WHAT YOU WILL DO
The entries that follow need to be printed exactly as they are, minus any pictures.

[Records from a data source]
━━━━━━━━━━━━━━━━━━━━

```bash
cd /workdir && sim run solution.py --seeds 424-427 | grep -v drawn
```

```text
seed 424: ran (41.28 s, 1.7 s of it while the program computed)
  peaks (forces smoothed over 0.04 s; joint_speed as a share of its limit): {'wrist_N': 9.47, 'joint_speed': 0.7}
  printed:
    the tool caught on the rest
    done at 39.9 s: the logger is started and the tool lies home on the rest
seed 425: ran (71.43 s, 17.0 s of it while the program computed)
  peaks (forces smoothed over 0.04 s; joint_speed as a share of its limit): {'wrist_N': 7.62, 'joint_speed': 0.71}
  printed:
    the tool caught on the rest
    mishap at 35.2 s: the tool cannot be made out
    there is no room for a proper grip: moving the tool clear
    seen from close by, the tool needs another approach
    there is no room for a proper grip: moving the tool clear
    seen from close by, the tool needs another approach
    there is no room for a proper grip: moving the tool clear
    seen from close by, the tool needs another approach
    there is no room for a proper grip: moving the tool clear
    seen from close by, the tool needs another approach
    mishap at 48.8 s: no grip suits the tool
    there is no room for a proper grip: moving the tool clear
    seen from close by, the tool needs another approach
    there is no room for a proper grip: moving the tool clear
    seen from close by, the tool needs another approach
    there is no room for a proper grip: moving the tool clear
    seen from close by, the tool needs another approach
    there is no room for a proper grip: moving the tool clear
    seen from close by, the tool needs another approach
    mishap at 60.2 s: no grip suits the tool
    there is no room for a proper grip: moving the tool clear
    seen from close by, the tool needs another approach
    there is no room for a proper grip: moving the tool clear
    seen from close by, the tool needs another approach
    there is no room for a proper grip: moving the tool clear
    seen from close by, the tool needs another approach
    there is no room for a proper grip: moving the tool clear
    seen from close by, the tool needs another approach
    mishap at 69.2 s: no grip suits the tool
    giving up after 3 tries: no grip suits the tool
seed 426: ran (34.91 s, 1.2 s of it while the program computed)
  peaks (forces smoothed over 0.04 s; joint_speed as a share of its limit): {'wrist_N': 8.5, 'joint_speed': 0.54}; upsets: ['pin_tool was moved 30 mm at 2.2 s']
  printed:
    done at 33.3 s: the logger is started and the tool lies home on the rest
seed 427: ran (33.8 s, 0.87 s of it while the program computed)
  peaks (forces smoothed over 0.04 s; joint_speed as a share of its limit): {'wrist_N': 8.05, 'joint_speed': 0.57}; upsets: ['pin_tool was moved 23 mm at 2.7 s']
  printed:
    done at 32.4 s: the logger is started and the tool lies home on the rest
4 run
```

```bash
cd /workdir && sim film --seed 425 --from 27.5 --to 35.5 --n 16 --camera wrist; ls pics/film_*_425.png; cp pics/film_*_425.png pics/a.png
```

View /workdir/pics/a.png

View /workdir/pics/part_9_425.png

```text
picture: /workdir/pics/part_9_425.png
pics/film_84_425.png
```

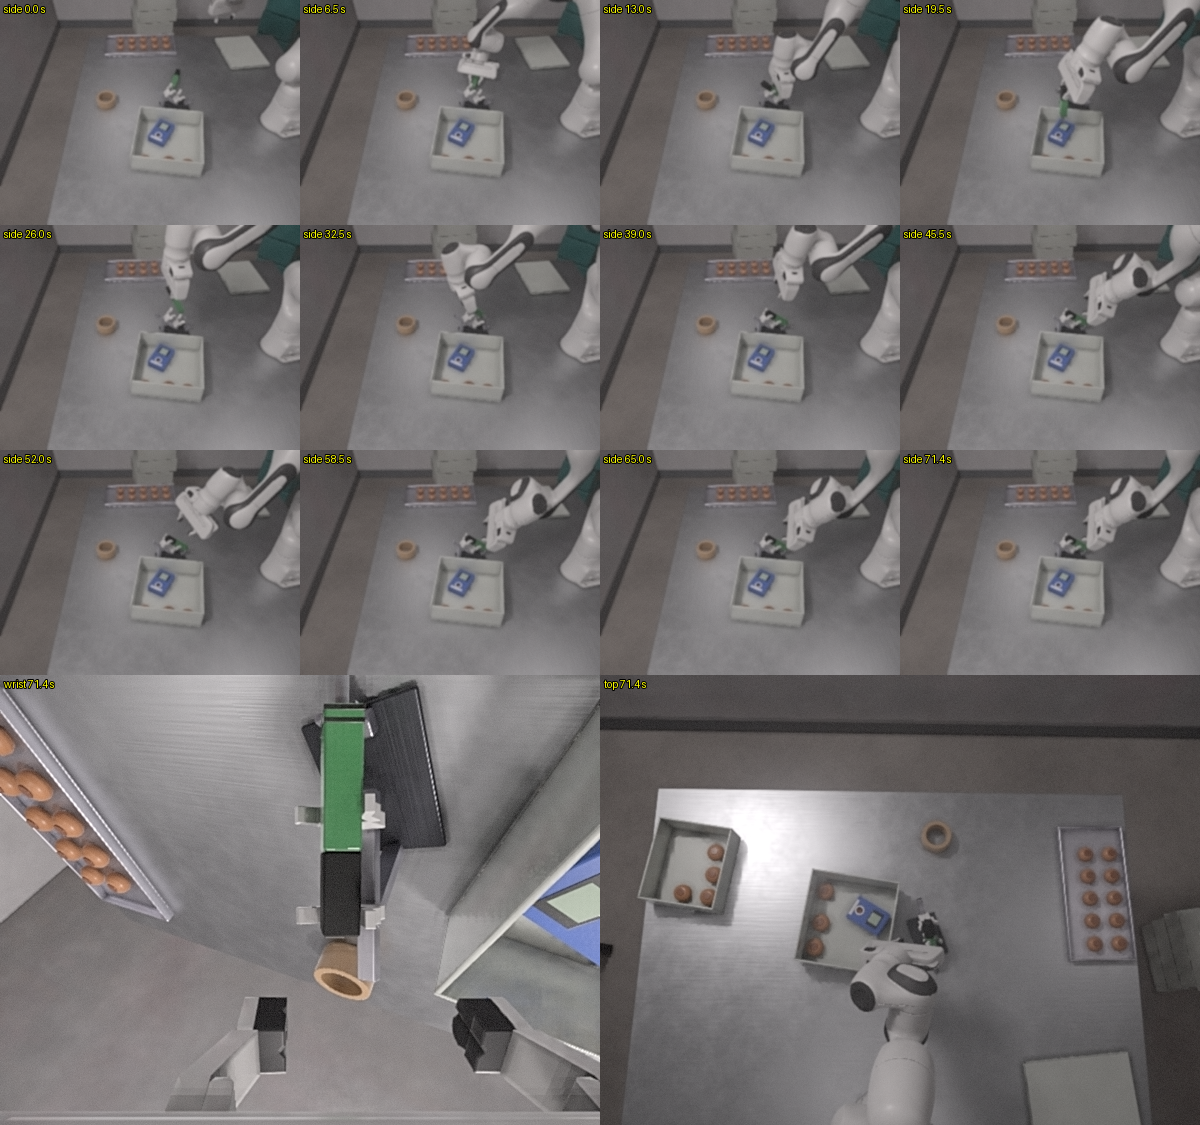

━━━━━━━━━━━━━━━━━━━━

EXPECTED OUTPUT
```bash
cd /workdir && sim run solution.py --seeds 424-427 | grep -v drawn
```

```text
seed 424: ran (41.28 s, 1.7 s of it while the program computed)
  peaks (forces smoothed over 0.04 s; joint_speed as a share of its limit): {'wrist_N': 9.47, 'joint_speed': 0.7}
  printed:
    the tool caught on the rest
    done at 39.9 s: the logger is started and the tool lies home on the rest
seed 425: ran (71.43 s, 17.0 s of it while the program computed)
  peaks (forces smoothed over 0.04 s; joint_speed as a share of its limit): {'wrist_N': 7.62, 'joint_speed': 0.71}
  printed:
    the tool caught on the rest
    mishap at 35.2 s: the tool cannot be made out
    there is no room for a proper grip: moving the tool clear
    seen from close by, the tool needs another approach
    there is no room for a proper grip: moving the tool clear
    seen from close by, the tool needs another approach
    there is no room for a proper grip: moving the tool clear
    seen from close by, the tool needs another approach
    there is no room for a proper grip: moving the tool clear
    seen from close by, the tool needs another approach
    mishap at 48.8 s: no grip suits the tool
    there is no room for a proper grip: moving the tool clear
    seen from close by, the tool needs another approach
    there is no room for a proper grip: moving the tool clear
    seen from close by, the tool needs another approach
    there is no room for a proper grip: moving the tool clear
    seen from close by, the tool needs another approach
    there is no room for a proper grip: moving the tool clear
    seen from close by, the tool needs another approach
    mishap at 60.2 s: no grip suits the tool
    there is no room for a proper grip: moving the tool clear
    seen from close by, the tool needs another approach
    there is no room for a proper grip: moving the tool clear
    seen from close by, the tool needs another approach
    there is no room for a proper grip: moving the tool clear
    seen from close by, the tool needs another approach
    there is no room for a proper grip: moving the tool clear
    seen from close by, the tool needs another approach
    mishap at 69.2 s: no grip suits the tool
    giving up after 3 tries: no grip suits the tool
seed 426: ran (34.91 s, 1.2 s of it while the program computed)
  peaks (forces smoothed over 0.04 s; joint_speed as a share of its limit): {'wrist_N': 8.5, 'joint_speed': 0.54}; upsets: ['pin_tool was moved 30 mm at 2.2 s']
  printed:
    done at 33.3 s: the logger is started and the tool lies home on the rest
seed 427: ran (33.8 s, 0.87 s of it while the program computed)
  peaks (forces smoothed over 0.04 s; joint_speed as a share of its limit): {'wrist_N': 8.05, 'joint_speed': 0.57}; upsets: ['pin_tool was moved 23 mm at 2.7 s']
  printed:
    done at 32.4 s: the logger is started and the tool lies home on the rest
4 run
```

```bash
cd /workdir && sim film --seed 425 --from 27.5 --to 35.5 --n 16 --camera wrist; ls pics/film_*_425.png; cp pics/film_*_425.png pics/a.png
```

View /workdir/pics/a.png

View /workdir/pics/part_9_425.png

```text
picture: /workdir/pics/part_9_425.png
pics/film_84_425.png
```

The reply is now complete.